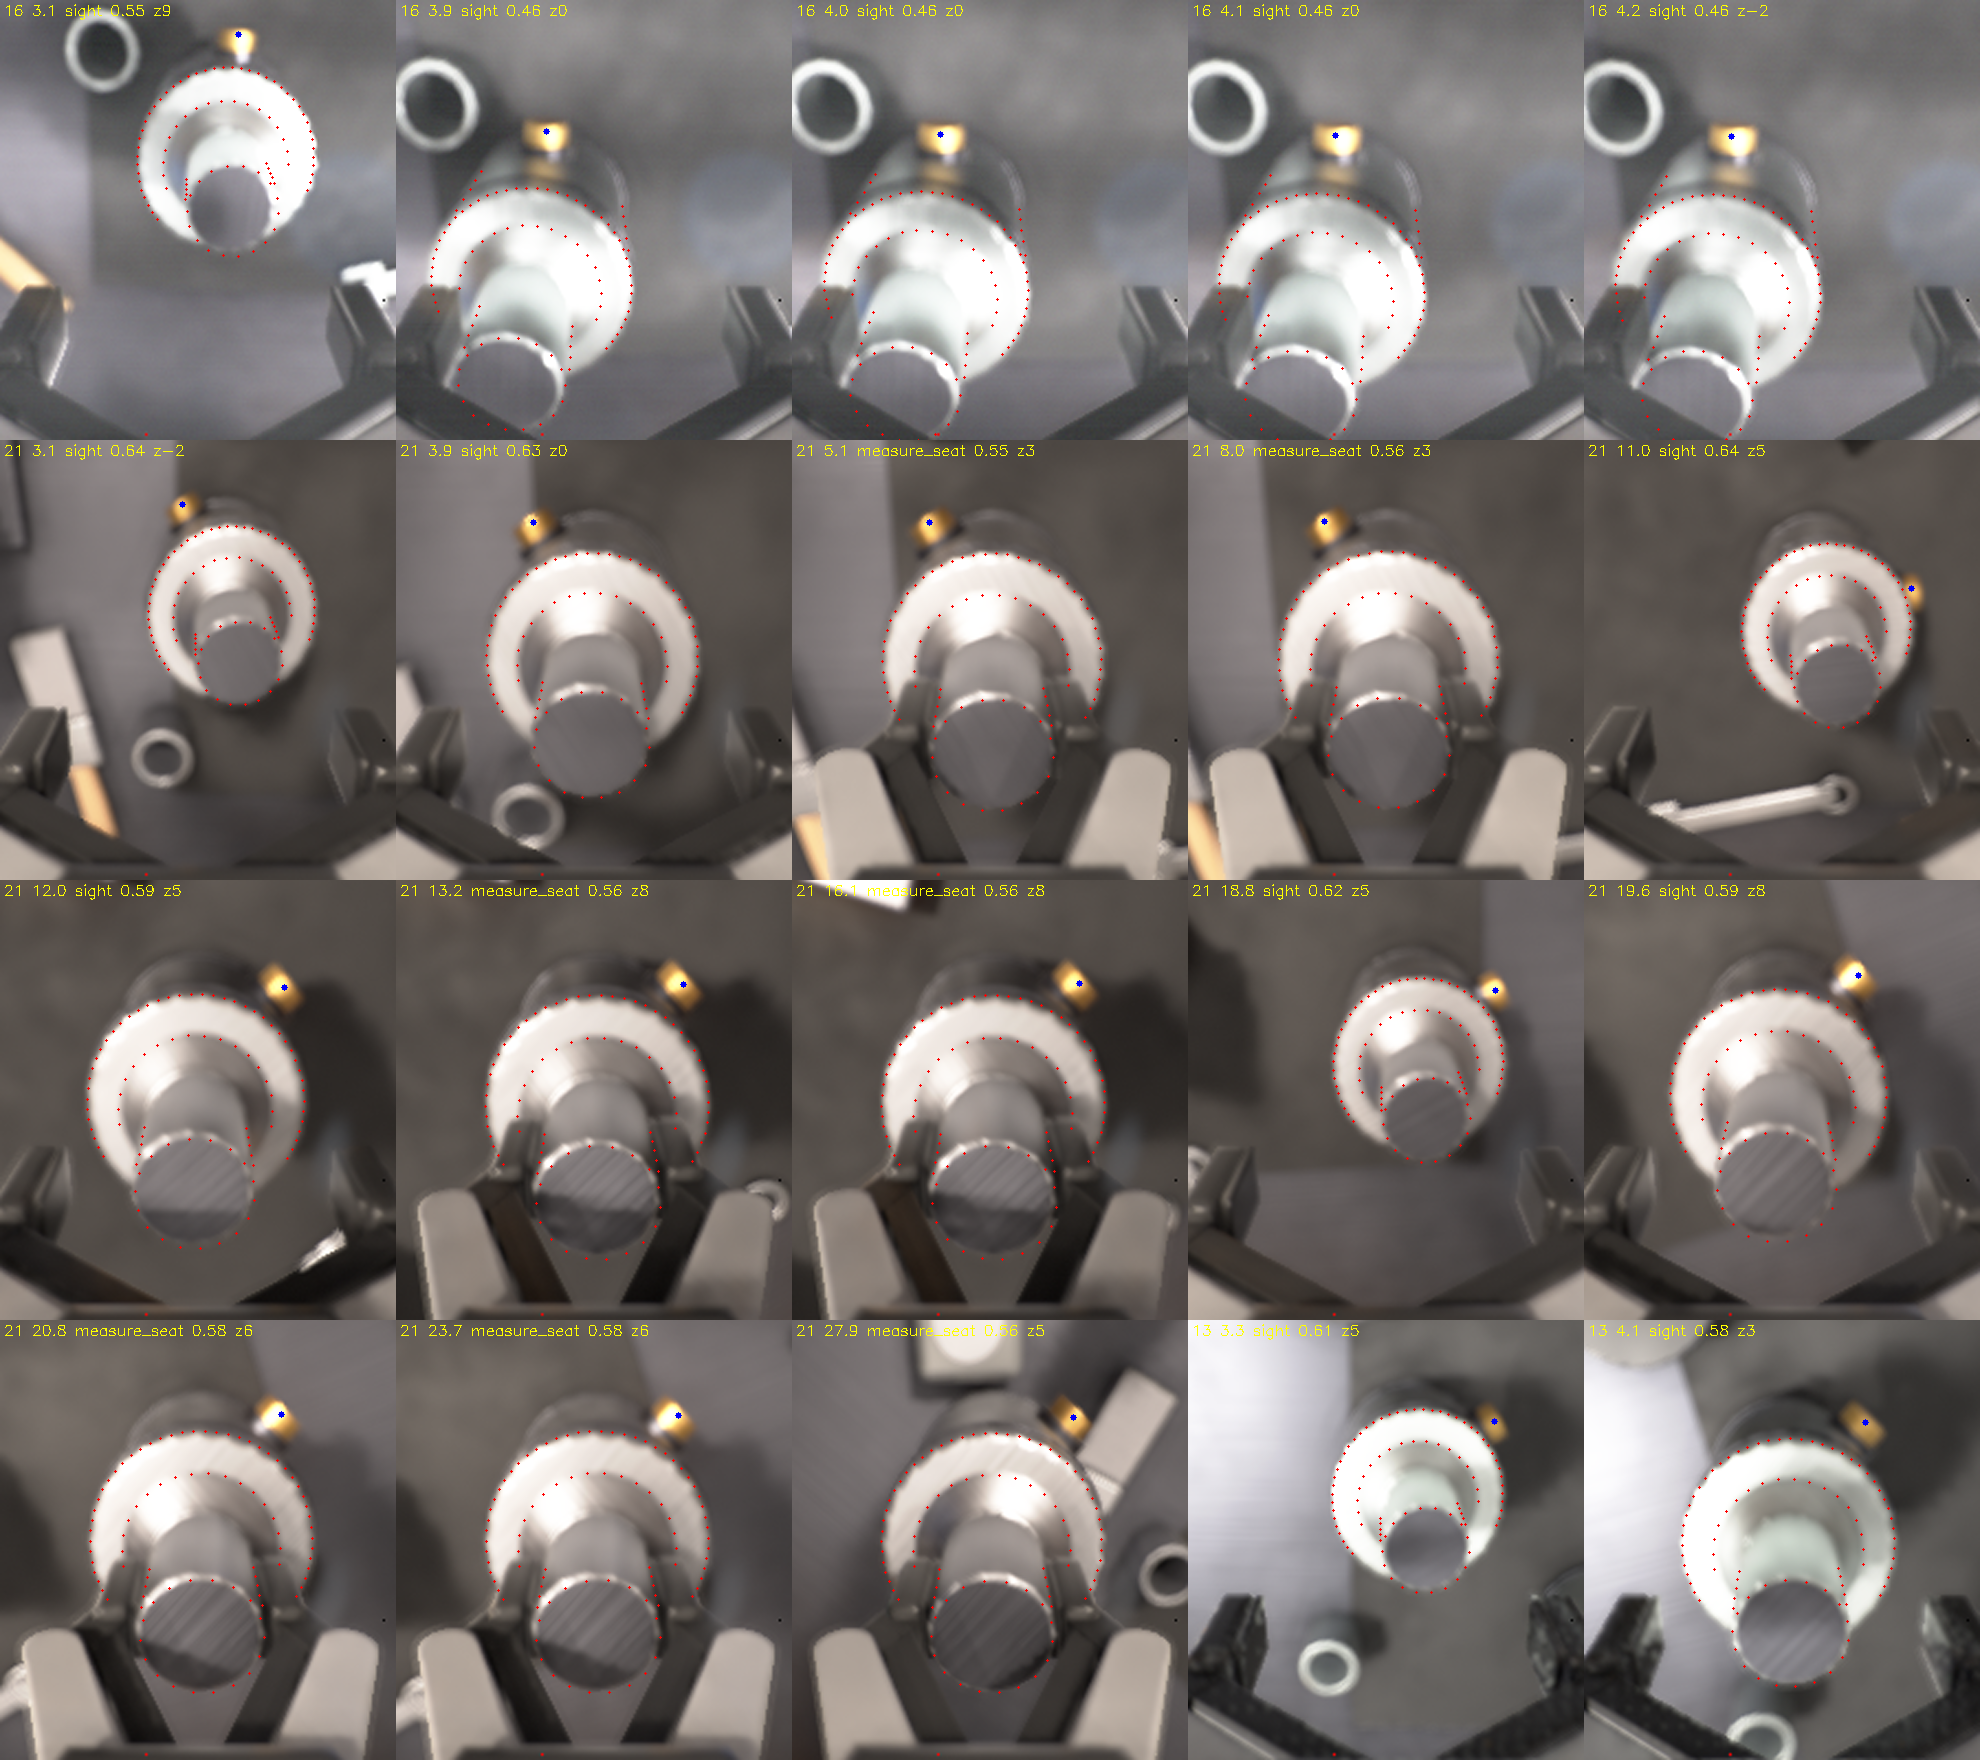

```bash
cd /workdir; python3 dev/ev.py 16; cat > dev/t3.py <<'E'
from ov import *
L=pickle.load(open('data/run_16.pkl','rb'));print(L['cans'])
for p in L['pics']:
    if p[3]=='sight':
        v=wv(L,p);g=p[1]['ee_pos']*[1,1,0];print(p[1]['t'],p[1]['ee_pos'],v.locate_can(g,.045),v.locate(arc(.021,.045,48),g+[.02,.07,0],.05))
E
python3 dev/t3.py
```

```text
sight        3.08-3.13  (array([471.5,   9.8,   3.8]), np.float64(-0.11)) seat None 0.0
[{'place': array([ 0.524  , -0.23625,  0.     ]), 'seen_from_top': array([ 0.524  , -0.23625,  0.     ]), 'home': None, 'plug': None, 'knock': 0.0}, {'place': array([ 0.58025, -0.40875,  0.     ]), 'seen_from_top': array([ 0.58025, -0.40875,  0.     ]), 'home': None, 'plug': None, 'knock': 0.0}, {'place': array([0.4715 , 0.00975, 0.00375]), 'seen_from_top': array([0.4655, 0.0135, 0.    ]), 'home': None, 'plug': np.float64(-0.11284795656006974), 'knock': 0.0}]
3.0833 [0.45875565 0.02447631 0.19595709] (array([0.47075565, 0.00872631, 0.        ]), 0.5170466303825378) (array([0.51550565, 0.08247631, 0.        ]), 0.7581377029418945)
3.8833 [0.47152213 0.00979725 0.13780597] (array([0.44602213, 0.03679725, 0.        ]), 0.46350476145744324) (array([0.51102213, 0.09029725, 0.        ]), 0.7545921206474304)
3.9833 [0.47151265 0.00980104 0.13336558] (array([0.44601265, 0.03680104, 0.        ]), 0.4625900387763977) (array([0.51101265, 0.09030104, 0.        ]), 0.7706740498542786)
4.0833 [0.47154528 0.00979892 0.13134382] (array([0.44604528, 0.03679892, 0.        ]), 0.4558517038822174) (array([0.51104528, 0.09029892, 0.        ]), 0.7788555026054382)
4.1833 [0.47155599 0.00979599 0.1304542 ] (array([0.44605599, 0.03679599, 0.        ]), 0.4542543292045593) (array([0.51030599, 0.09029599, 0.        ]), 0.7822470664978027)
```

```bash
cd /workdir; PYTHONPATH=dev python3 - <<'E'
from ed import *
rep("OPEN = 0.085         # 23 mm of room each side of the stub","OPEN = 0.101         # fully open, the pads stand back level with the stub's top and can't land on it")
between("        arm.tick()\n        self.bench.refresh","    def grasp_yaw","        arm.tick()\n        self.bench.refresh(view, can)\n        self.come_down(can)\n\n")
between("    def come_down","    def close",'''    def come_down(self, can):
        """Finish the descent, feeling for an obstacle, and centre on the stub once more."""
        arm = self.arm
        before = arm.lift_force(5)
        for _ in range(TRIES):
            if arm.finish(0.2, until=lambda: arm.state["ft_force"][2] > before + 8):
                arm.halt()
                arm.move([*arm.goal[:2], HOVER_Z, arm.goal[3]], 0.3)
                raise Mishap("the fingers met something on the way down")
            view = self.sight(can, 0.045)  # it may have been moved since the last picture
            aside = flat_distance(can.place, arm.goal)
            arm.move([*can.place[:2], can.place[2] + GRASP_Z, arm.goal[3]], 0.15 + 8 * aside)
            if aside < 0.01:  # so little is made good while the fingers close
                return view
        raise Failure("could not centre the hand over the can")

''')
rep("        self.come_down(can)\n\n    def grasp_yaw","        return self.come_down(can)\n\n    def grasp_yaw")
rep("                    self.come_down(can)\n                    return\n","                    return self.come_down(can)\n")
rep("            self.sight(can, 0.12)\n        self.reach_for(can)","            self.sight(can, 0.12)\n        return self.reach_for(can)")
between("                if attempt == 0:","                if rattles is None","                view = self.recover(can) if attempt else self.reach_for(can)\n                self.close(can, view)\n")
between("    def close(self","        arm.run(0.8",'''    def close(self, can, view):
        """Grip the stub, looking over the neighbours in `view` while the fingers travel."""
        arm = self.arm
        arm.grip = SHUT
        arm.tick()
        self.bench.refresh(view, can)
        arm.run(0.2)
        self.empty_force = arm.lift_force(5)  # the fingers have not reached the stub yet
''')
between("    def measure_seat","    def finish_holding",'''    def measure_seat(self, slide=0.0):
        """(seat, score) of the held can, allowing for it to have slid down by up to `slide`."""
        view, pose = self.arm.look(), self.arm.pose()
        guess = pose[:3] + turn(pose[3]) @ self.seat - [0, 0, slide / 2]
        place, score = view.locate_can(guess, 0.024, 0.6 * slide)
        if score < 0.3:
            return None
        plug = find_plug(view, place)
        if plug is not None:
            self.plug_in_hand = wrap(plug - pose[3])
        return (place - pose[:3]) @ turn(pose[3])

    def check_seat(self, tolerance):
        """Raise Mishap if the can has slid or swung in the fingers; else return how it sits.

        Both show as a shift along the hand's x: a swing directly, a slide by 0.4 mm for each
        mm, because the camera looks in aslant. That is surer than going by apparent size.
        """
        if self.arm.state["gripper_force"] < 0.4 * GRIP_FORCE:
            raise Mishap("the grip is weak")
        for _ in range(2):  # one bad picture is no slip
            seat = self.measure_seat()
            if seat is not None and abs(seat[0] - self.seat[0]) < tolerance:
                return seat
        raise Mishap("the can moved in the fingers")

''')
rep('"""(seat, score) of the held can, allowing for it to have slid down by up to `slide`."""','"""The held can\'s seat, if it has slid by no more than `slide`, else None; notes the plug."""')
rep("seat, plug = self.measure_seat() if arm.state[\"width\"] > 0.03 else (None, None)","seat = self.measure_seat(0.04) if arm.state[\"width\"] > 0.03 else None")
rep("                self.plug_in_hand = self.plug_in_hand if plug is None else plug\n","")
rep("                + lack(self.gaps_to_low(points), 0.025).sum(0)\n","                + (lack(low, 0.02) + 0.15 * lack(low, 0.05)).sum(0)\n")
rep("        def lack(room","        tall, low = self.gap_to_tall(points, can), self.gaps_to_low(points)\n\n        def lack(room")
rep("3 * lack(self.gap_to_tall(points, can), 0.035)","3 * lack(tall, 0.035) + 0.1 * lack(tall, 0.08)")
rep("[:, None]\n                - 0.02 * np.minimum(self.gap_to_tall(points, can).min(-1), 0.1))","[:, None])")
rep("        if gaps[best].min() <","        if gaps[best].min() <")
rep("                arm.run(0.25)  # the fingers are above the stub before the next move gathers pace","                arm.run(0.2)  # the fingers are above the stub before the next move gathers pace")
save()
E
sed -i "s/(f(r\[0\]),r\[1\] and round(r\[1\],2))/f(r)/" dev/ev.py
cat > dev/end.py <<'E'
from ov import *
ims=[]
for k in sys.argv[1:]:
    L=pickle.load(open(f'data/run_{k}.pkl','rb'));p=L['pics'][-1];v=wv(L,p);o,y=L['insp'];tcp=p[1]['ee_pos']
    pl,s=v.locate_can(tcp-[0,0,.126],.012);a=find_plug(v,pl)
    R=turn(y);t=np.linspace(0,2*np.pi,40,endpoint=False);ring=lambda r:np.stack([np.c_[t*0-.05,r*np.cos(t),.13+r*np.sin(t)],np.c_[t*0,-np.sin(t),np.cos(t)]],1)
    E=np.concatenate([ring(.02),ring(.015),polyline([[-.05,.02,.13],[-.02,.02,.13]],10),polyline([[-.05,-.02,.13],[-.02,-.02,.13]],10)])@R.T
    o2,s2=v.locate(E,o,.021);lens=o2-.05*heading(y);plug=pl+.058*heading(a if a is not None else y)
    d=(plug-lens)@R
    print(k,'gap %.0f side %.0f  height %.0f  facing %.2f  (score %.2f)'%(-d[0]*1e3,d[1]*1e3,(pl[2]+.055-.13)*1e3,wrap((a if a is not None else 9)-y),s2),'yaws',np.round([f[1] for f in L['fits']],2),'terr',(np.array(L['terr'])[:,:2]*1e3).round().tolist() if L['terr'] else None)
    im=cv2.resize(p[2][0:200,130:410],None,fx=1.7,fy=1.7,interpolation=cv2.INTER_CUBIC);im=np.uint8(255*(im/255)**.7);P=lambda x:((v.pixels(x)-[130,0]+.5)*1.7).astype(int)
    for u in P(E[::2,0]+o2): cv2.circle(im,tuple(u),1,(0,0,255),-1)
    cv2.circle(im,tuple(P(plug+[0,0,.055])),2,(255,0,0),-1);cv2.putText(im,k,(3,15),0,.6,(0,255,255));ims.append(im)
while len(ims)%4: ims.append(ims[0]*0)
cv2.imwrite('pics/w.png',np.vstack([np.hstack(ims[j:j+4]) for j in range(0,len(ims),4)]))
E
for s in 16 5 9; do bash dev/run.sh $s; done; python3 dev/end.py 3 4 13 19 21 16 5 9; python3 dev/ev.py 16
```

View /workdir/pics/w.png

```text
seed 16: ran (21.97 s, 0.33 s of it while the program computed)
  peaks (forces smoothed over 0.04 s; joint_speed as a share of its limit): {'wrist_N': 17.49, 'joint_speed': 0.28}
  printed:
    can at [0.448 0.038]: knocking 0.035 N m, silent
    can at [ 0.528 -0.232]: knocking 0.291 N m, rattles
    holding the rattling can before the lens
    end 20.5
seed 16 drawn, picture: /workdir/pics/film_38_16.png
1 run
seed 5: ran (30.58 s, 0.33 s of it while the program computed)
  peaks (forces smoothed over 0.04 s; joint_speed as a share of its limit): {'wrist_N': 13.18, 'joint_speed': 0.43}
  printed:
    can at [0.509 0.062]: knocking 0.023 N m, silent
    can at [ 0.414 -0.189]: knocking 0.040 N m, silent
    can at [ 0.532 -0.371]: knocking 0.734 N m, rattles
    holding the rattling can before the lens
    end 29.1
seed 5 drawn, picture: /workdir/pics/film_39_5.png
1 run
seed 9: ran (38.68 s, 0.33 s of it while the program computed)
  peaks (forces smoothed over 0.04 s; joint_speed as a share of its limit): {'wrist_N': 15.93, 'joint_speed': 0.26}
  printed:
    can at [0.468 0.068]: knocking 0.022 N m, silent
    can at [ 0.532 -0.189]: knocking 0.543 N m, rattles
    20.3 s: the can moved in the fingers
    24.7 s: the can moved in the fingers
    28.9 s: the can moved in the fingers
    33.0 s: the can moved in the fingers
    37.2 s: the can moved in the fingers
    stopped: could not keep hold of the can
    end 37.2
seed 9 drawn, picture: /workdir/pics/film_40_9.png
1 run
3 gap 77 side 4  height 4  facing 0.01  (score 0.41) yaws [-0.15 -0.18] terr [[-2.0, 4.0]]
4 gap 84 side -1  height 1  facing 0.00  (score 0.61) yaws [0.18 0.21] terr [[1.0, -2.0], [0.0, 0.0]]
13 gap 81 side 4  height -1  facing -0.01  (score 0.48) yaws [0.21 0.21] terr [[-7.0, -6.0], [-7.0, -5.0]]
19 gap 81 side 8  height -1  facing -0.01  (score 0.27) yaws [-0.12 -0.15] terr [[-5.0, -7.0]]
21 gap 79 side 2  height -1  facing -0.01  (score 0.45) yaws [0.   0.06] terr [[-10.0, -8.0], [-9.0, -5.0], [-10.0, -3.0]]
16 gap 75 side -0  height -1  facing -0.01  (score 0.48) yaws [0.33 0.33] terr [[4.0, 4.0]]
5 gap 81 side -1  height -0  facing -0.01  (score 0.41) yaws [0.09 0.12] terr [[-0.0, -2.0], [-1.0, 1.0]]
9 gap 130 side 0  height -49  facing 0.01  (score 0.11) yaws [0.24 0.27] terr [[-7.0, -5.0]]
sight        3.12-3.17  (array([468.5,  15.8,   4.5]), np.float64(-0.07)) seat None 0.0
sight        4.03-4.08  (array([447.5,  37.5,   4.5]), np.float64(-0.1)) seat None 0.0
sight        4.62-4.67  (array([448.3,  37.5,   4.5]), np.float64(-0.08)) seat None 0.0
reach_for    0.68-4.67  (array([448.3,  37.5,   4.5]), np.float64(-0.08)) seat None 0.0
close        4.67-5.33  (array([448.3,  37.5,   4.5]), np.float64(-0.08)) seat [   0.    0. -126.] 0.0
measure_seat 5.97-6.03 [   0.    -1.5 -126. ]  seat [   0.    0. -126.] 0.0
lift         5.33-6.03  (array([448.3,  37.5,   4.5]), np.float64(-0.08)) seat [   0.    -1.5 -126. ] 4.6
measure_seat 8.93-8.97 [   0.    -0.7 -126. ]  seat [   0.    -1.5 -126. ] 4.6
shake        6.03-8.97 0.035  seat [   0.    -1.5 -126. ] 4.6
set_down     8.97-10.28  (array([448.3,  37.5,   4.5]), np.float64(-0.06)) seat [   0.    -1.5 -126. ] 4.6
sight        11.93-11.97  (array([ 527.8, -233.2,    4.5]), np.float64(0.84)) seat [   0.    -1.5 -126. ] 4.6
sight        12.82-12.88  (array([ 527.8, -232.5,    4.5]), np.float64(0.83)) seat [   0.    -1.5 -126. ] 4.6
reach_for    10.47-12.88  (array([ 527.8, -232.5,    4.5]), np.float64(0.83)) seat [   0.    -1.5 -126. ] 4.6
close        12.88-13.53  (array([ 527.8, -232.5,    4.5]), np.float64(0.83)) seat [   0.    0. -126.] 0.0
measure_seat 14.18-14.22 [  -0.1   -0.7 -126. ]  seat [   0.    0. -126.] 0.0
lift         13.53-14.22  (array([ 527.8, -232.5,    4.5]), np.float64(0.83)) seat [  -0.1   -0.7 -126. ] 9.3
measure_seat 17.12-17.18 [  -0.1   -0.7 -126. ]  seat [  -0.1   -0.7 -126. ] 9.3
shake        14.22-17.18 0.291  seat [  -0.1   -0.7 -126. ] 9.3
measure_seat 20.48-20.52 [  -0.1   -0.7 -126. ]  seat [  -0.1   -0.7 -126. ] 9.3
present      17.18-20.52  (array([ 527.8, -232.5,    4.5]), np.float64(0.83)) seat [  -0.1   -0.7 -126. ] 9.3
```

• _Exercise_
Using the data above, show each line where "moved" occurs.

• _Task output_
            view = self.sight(can, 0.045)  # it may have been moved since the last picture
        raise Mishap("the can moved in the fingers")
    20.3 s: the can moved in the fingers
    24.7 s: the can moved in the fingers
    28.9 s: the can moved in the fingers
    33.0 s: the can moved in the fingers
    37.2 s: the can moved in the fingers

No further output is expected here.